The problem
You have ADHD, autism, FASD, or some 2e combination — or you don't have a diagnosis at all but the executive function piece of your brain runs unreliably. Tasks pile up. You forget things you genuinely intended to do. You can plan a project flawlessly in your head and not start it. Time evaporates without your noticing. The frustration is not that you're not trying. The frustration is that trying isn't the lever.
Executive function is not one skill. It's a cluster: task initiation, sustained attention, working memory, time management, planning, organization, emotional regulation. The cluster shows up across diagnoses (ADHD, autism, FASD, depression, anxiety, brain injury, just being human) and the interventions are the same shape — externalizing what the brain can't internalize.
This page is the cross-domain scaffolding framework. Pulled from the executive-function strategies in Survival Blueprint Ch. 2 and the 8 Magic Keys in Invisible Disability Ch. 4. Adapted for adult use without parental supervision in the picture.
The mechanism
Three things make scaffolding outperform willpower.
External structure replaces missing internal capacity. The brain that cannot generate an internal timeline can use an external timeline. The brain that cannot reliably remember can use external memory (lists, notes, alarms, recurring calendar events). The scaffolding works because it does the cognitive work the brain isn't doing — not because it makes the brain do that work.
Body-doubling outperforms self-direction. Working alongside another person — even silently, even virtually — provides external activation that the deficient task-initiation circuit can borrow. ADHD coaches and tools like FocusMate operationalize this. The mechanism is not accountability; it's the presence of another nervous system anchoring you in the present task.
Permanence is the design feature. The scaffolding is not a training wheel you eventually remove. It is permanent infrastructure. People who treat it as temporary keep "trying to do without" and keep failing. The Invisible Disability framing applies broadly: this is not a training wheel. It is a permanent accommodation. Glasses do not make your eyes weaker. Scaffolding does not make your executive function weaker. It makes your function possible.
The protocol
Five steps. Each one externalizes a different EF cluster. Build them as a layered system, not all at once.
Externalize time — visual, not numerical
Time blindness is the most common EF deficit and the least understood by neurotypical observers. Numerical time ("it's 3:42") doesn't register the same way visual time does. Use Time Timer-style devices or apps that show time as a shrinking visual wedge. Calendar blocks for every commitment, including blocks for transitions, breaks, and "deep work." If it's not on the calendar in a visible block, it doesn't exist. Phone alarms 15 minutes before every transition.
Externalize working memory — write everything
Working memory tops out fast for ND brains. Anything held in working memory tends to evaporate. Externalize it: write down ideas as they arrive, capture commitments the moment you make them, dump tomorrow's tasks before you go to sleep, leave physical notes for yourself in obvious places. "I'll remember that" is the most expensive sentence in your vocabulary.
Body-double for task initiation
Find another person to work alongside. In person, on video, or via async tools like FocusMate. The mechanism: the presence of another nervous system anchors you to the task. Doesn't have to be related to your task; doesn't even have to be conversational. The activation is the active ingredient. For routine task initiation (e.g., chore start), even a video call to a friend who's also doing chores works.

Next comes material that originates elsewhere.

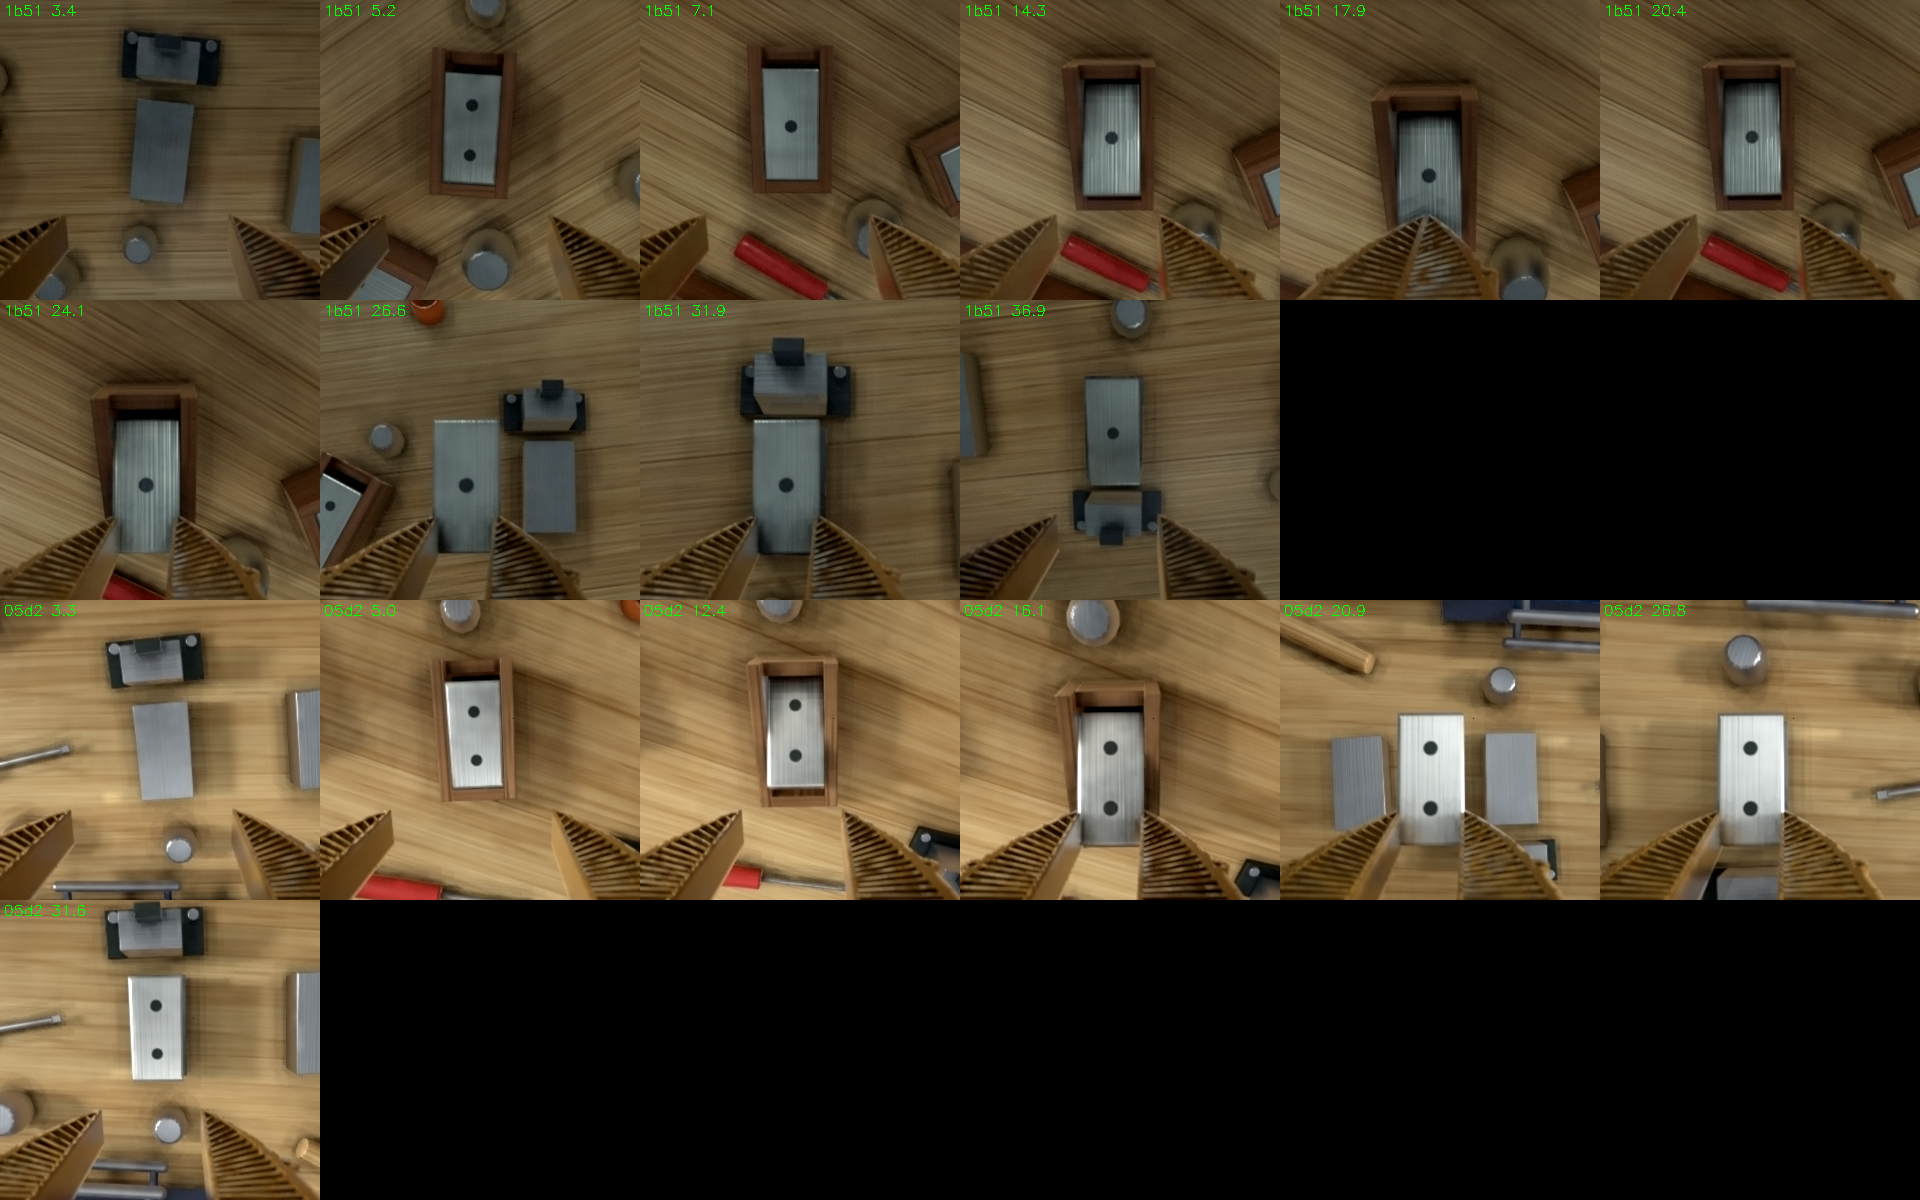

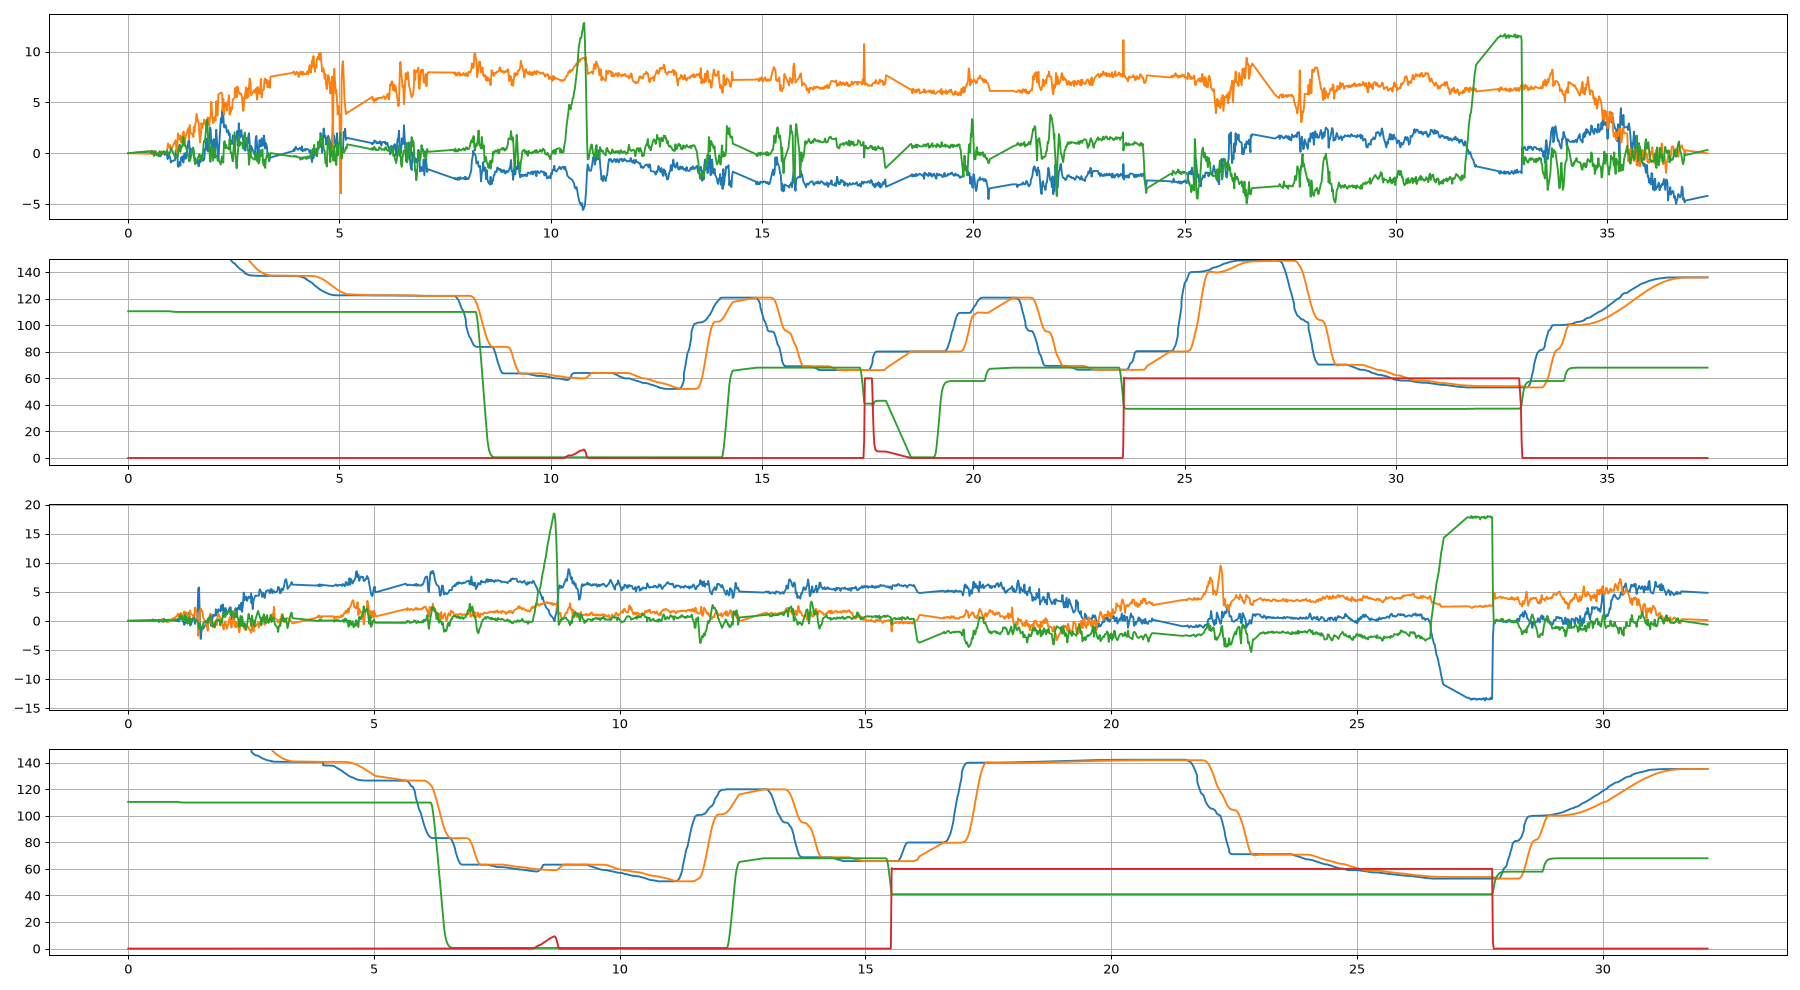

Pre-commit decisions — reduce in-the-moment cognitive load
Decision-making depletes EF capacity. Pre-commit anything you can: same outfit on workdays, same breakfast, same morning sequence, the meeting agenda before you walk in, the scope of work before you start, the time you'll stop. Implementation intentions ("if X, then Y") encode pre-commitment in a form the brain can execute without re-deciding. d = 0.65 effect size from the meta-analytic literature.

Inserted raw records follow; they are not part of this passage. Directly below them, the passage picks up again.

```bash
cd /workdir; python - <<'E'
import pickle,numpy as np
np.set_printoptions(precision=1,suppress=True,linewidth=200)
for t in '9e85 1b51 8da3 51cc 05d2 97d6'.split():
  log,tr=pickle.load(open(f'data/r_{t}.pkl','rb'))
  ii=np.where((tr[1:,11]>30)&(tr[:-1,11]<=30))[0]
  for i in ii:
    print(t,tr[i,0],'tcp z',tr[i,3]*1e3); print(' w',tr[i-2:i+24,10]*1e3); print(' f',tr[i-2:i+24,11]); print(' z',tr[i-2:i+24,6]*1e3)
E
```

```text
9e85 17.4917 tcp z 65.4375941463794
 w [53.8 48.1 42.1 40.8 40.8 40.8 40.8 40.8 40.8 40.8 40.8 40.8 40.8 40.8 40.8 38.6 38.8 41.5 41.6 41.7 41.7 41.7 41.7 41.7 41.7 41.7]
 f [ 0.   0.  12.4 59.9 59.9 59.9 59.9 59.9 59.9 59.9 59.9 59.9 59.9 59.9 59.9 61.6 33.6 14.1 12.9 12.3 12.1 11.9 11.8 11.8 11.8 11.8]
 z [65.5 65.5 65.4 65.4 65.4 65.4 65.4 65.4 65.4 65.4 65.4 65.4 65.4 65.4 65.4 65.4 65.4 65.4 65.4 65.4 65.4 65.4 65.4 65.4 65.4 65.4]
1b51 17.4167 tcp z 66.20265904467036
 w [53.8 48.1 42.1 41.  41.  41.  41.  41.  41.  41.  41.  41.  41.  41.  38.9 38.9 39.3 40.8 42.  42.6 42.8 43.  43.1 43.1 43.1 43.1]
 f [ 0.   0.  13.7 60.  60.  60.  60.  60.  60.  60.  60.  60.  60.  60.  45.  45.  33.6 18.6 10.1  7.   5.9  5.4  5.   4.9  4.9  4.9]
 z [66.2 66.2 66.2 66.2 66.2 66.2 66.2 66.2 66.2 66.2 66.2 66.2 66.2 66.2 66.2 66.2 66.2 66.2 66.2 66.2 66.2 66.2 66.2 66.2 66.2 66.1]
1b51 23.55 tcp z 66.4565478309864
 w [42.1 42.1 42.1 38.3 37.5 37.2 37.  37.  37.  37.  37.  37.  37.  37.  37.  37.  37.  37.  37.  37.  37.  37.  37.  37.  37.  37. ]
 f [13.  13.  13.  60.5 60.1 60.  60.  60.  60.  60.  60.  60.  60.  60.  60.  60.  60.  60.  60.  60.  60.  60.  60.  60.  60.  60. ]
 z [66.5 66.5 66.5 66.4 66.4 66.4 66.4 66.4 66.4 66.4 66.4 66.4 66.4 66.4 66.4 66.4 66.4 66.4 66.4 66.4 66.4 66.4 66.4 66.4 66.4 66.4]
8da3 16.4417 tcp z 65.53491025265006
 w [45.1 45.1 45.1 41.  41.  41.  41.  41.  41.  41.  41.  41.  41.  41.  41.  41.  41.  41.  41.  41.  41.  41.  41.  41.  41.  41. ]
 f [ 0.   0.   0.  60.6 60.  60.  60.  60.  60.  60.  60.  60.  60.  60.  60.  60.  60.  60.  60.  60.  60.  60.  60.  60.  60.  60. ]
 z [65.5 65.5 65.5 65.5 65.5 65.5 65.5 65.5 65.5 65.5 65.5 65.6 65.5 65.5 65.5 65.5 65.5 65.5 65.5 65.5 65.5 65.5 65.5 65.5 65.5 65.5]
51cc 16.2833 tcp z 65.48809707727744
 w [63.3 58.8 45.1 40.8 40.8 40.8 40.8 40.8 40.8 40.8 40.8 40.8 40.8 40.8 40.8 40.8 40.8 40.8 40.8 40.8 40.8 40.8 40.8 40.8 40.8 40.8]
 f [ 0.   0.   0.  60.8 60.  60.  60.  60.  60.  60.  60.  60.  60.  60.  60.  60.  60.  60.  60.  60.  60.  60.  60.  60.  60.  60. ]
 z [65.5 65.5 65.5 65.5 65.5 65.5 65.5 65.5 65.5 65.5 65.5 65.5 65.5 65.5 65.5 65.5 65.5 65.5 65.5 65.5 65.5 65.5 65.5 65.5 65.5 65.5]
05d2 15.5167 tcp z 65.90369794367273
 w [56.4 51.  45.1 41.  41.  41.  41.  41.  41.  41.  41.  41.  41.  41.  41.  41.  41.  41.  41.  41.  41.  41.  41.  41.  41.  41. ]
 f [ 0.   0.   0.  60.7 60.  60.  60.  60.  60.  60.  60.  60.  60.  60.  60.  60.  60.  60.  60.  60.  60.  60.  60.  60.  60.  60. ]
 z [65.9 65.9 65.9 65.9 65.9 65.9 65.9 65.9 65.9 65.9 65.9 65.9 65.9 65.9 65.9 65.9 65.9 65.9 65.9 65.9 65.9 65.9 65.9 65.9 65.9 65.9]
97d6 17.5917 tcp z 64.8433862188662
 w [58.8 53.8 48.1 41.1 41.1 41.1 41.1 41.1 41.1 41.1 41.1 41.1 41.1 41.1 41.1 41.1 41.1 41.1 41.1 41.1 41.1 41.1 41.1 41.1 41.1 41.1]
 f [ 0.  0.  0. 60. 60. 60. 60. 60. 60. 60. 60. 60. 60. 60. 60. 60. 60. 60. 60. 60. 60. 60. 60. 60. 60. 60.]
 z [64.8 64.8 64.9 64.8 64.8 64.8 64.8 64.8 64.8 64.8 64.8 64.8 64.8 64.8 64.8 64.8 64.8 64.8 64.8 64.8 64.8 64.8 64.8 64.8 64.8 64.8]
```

Build redundant safety nets — assume the system will fail
Even good scaffolding fails sometimes. Build redundancy: phone alarm + visual reminder + accountability text from a friend. Calendar block + physical note on the door + the activity scheduled with someone else who's expecting you. Single-point-of-failure scaffolding will fail; redundant scaffolding will catch the failures. The medication-decision framework's tracking sheet is one example; the IEP/504 paper trail is another. Assume any single piece of structure will collapse under load and design accordingly.